Dans le cadre de #MonAventLitteraire2020 lancé par Nicole et Delphine, place au "Livre dont j'aurais aimé rencontrer le héros", en l'occurrence l'héroïne. J'ai choisi "La femme révélée" de Gaëlle NOHANT aux éditions Grasset.
Le tout dernier roman de Gaëlle NOHANT est sorti en janvier 2020, une épopée romanesque comme l'écrivaine sait les écrire. Vous vous souvenez peut-être de la "Légende d'un dormeur éveillé" ? Et bien, vous allez rechuter !

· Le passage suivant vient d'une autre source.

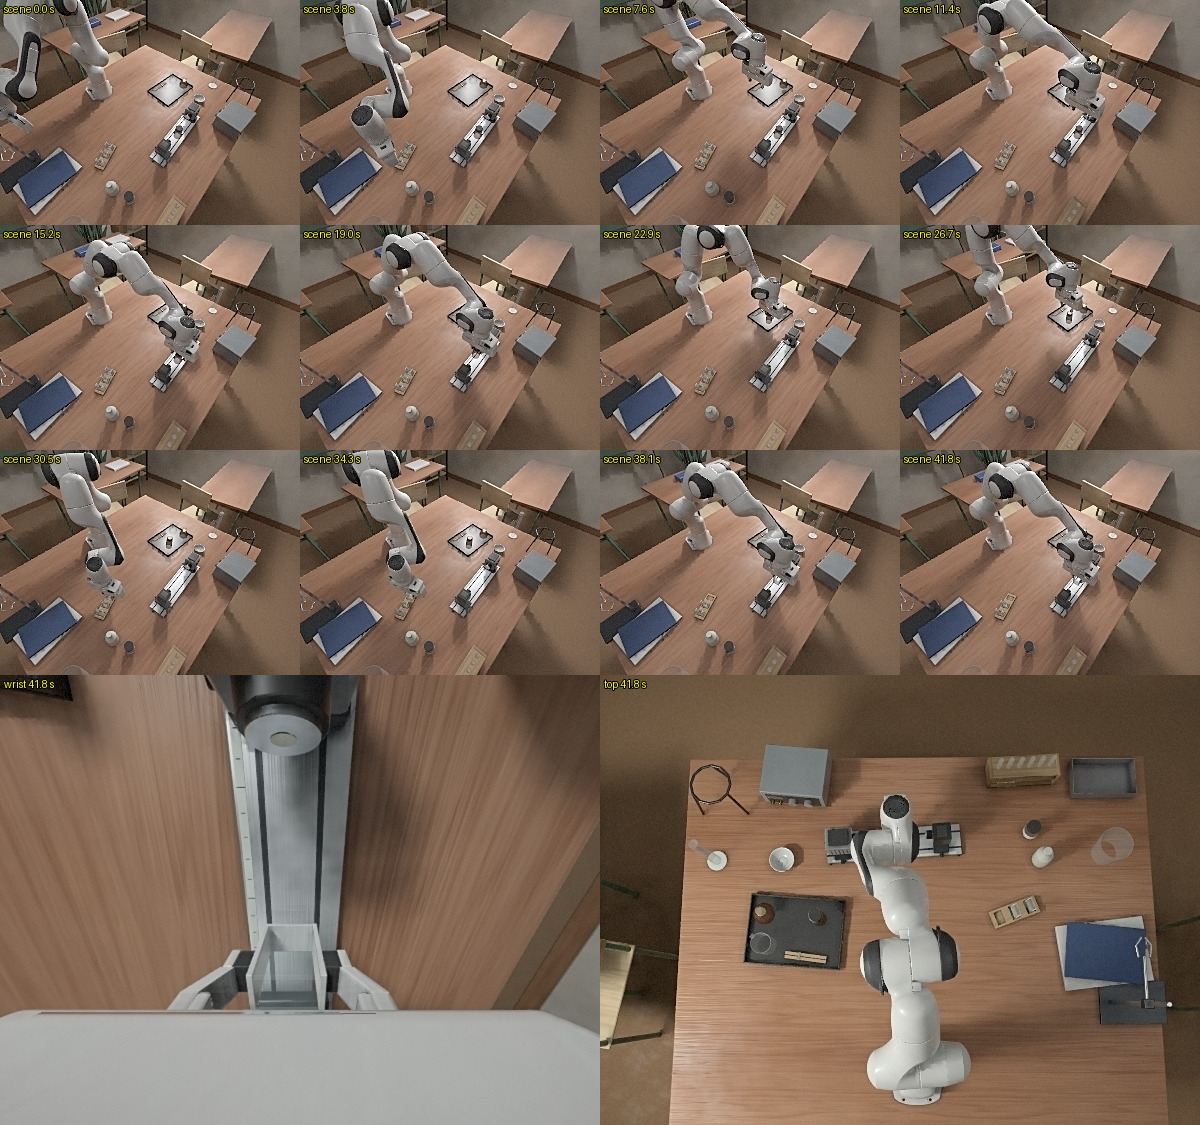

Eliza Bergman est née en 1919. Elevée à Hyde Park, enfant, elle se souvient de toutes ses promenades avec son père dans des quartiers défavorisés. Il était médecin, reconverti dans la recherche en sociologie à l’université de Chicago, et aimait faire découvrir à sa fille la diversité des hommes. A 31 ans, elle laisse son fils, Martin, alors âgé de 8 ans, et quitte précipitamment les Etats-Unis à destination de la France. Armée de son Rolleiflex, son seul effet personnel, et devenue Violet, elle immortalise le tout Paris des années 1950. C'est là qu'elle va lentement se (RE)construire, au gré des rencontres, des relations d'amitié, d'amour aussi, qu'elle va savamment tisser entre authenticité et imposture. Comme une funambule sur son fil, elle va éprouver le jeu de l'équilibre pour mieux savourer les joies de sa liberté retrouvée et aller jusqu'au bout de ses convictions pour peut-être, un jour, retrouver son pays, ses racines.
Cette lecture m'a captivée par l'entrée en matière, artistique. Le Rolleiflex est à lui seul un personnage. Créé en 1929, c'est le nec plus ultra des appareils, aujourd'hui encore largement plébiscité. Avec lui, c'est le pouvoir de l'oeil qu'elle va explorer. Gaëlle NOHANT nous fait ainsi entrer dans le monde de la photographie, cette discipline qui permet de porter un regard singulier sur le monde.
Je ne vous en dirais pas plus parce que c'est là aussi le charme de ce roman mais Eliza devenue Violet a un dessein. Certains évoqueraient son histoire sur fond d'abandon, elle, non !
Avec cette fresque, il est question de transmission, de mémoire. Gaëlle NOHANT qui dédie ce livre à sa mère et à sa fille, aborde aussi la condition noire, un sujet malheureusement d’actualité encore en 2020 dans ce qu’elle évoque d’injustice et de maltraitance. Si certains préfèrent effacer toute trace du passé, l'écrivaine nous propose une autre alternative, celle d'en graver l'empreinte dans la mémoire des hommes pour qu'ils puissent mieux s'en émanciper.
A l'image de l'itinéraire d'Eliza devenue Violet construit par Gaëlle NOHANT, l'Homme a cette capacité à grandir, à s'élever, à condition qu'il VOIT. Si toutes ces années n'ont pas suffi à lui ouvrir les yeux, il est temps aujourd'hui qu'il puisse le faire parce qu'il est question de dignité, mais aussi de vie ou de mort ! Et si les médias ordinaires n'y suffisent pas, que la littérature puisse elle aussi apporter sa pierre à l'édifice.
La plume de Gaëlle NOHANT est absolument magnifique. D'une profonde sensibilité, elle est presque cinématographique. Tout au long de cette lecture, j'ai eu l'impression de regarder un film défiler sous mes yeux. Et puis, elle a cette capacité à embrasser cinquante ans de l'Histoire transatlantique, naviguant entre fiction et réalité, par la voie de personnages extrêmement attachants, la garantie d'un immense talent.